Wanting your spouse to be an ox, peacock, horse and nightingale all wrapped up into one amazing person isn’t just cruel, it’s insane and actually a bit freakish.

If you’ve read Cherish then you know that a cherishing marriage is based on viewing your husband and wife as “Adam” or “Eve,” the only man or woman in the world. When we choose to marry someone, we choose to cherish someone (“I promise to love and to cherish until death do us part”) and cherishing necessitates training our minds and hearts to be satisfied and even enthralled with our choice. A $10,000 two carat diamond seems beautiful, but if you’re a castaway on a deserted island, you might prefer a butane lighter that costs $2.99. Value can be relative to the person who holds it, so once the marriage vows are said, we don’t expect our spouse to be anything other than what they are. Who they are must also become what we need.

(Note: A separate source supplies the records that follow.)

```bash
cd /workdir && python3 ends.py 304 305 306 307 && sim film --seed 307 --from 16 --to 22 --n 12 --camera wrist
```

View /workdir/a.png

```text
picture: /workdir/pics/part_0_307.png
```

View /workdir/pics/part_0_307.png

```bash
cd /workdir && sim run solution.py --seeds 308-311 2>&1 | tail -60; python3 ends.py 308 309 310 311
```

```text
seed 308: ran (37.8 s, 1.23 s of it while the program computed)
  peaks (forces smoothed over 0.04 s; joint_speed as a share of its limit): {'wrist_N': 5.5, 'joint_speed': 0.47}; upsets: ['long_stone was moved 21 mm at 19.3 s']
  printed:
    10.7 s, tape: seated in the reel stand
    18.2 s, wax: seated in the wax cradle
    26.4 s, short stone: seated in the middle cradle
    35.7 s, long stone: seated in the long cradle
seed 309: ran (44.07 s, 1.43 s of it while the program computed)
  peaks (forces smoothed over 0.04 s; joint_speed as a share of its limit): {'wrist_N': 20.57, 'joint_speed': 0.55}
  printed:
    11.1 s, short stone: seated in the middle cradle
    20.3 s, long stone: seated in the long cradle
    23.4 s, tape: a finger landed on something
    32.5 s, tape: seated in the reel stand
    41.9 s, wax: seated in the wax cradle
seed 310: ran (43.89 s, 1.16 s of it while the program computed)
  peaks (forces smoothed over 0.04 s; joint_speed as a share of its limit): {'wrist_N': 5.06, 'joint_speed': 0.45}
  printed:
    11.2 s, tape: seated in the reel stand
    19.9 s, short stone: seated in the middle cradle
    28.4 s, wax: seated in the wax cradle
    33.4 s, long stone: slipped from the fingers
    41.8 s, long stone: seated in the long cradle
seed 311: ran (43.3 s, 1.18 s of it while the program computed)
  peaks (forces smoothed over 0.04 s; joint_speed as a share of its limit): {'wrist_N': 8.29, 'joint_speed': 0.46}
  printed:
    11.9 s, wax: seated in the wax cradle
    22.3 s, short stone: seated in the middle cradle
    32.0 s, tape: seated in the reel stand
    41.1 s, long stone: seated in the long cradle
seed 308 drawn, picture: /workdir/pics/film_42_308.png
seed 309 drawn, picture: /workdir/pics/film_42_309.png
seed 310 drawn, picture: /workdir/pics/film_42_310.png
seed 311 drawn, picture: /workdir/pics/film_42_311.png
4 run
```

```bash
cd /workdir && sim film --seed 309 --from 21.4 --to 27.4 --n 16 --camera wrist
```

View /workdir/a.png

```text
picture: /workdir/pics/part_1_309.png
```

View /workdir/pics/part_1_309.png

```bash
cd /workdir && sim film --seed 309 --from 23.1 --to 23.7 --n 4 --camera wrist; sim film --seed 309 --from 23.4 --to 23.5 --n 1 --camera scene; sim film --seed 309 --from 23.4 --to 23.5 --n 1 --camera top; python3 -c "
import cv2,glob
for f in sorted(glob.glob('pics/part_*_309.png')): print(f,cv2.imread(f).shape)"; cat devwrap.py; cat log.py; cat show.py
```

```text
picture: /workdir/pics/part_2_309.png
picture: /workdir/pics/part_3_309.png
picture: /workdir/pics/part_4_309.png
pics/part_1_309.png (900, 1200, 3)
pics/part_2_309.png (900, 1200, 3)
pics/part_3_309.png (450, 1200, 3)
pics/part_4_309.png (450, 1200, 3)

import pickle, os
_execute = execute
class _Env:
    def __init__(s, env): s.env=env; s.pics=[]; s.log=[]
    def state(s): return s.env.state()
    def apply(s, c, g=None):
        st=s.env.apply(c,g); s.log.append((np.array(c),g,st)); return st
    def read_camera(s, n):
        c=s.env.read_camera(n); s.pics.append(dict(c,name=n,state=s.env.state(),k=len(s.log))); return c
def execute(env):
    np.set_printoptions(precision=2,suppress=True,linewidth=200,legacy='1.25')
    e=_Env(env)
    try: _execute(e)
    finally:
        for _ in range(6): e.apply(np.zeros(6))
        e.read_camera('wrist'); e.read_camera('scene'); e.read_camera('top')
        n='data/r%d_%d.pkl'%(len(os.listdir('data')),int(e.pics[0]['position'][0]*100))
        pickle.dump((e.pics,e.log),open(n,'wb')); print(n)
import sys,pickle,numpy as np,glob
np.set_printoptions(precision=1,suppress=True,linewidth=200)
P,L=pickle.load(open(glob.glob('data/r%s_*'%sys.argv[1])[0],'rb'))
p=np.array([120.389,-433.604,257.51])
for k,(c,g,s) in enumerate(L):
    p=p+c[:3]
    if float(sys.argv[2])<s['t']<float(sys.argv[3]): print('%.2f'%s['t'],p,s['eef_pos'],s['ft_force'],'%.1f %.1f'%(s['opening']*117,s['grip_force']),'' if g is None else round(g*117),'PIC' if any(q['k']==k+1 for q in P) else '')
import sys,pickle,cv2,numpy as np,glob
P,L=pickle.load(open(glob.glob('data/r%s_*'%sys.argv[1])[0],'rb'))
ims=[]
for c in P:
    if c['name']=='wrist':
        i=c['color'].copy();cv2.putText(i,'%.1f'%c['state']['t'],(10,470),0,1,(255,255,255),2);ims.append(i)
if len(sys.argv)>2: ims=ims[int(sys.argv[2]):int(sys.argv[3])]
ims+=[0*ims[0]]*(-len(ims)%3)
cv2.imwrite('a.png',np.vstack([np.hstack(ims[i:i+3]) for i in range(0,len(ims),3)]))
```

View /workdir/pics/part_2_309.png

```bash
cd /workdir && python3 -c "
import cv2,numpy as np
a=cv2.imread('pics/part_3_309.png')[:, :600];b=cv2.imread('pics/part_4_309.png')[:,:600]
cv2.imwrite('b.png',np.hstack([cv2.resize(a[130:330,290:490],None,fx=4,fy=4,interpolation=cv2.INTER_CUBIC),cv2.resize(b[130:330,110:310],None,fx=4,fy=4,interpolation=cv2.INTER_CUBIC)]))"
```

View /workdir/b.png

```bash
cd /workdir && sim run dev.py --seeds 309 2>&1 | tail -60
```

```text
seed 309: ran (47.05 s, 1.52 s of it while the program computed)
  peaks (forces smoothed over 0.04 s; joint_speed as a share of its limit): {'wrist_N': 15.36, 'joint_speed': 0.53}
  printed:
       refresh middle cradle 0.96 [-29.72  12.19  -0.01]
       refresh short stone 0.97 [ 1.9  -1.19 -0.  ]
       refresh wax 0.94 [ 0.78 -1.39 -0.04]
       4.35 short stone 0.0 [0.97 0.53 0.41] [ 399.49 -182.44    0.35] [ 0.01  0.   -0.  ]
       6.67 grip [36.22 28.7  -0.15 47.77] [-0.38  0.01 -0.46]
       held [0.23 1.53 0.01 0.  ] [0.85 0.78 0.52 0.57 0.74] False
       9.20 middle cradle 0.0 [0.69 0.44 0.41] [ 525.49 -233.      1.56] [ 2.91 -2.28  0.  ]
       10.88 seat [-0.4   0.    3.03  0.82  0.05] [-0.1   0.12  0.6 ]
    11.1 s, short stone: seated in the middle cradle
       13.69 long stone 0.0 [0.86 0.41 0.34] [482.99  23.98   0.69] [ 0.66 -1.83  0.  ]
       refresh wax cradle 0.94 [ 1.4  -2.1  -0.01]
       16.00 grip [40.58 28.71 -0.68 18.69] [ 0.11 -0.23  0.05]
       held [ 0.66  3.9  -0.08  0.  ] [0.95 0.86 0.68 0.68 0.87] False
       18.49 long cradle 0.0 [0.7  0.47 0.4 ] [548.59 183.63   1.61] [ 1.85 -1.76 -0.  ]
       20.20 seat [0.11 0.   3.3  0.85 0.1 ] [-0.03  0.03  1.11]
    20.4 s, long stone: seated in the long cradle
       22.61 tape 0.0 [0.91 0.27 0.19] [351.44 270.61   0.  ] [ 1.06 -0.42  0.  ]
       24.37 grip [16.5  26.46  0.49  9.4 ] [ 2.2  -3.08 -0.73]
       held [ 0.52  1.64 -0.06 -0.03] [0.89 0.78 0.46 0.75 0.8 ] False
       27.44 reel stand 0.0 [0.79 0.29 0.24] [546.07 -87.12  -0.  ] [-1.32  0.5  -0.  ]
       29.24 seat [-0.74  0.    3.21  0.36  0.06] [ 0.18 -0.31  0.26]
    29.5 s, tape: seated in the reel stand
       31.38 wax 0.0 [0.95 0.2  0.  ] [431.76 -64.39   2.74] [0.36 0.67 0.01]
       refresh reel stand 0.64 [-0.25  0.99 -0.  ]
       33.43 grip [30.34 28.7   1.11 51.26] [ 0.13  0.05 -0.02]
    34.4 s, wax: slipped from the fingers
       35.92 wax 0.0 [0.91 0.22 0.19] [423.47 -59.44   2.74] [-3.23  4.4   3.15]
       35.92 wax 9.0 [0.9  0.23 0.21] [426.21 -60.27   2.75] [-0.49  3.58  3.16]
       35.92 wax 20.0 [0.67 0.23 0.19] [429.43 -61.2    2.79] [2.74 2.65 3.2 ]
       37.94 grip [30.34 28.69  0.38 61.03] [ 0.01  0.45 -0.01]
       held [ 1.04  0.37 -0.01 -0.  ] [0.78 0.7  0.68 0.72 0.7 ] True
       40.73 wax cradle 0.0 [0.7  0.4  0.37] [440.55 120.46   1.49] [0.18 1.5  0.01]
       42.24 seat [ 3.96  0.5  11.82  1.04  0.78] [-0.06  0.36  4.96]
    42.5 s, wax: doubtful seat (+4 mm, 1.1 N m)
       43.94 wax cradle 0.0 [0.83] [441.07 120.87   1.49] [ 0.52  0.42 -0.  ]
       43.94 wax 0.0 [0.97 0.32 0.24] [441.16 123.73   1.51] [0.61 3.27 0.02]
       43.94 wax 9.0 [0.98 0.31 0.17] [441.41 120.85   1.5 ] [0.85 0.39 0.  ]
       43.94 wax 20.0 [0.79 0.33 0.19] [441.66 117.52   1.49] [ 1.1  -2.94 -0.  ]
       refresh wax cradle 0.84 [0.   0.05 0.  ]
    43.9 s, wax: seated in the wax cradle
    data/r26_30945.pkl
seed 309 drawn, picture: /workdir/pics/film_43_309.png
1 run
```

There is an entirely new satisfaction in marriage when you learn to enjoy your spouse as they are instead of forever plotting to change them into someone else.

This isn’t just about your own satisfaction in marriage, however. It’s also about worshipping the God who created your spouse. If He has given you an ox, thank Him for the ox! If He’s given you a peacock, become the world’s number one fan of peacocks. You’ll be happier, your spouse will feel cherished, and your God will feel worshipped. Everyone wins.

Hopefully, you’d never ask your spouse to hold down five jobs. In the same way, don’t ask him or her to become five different people.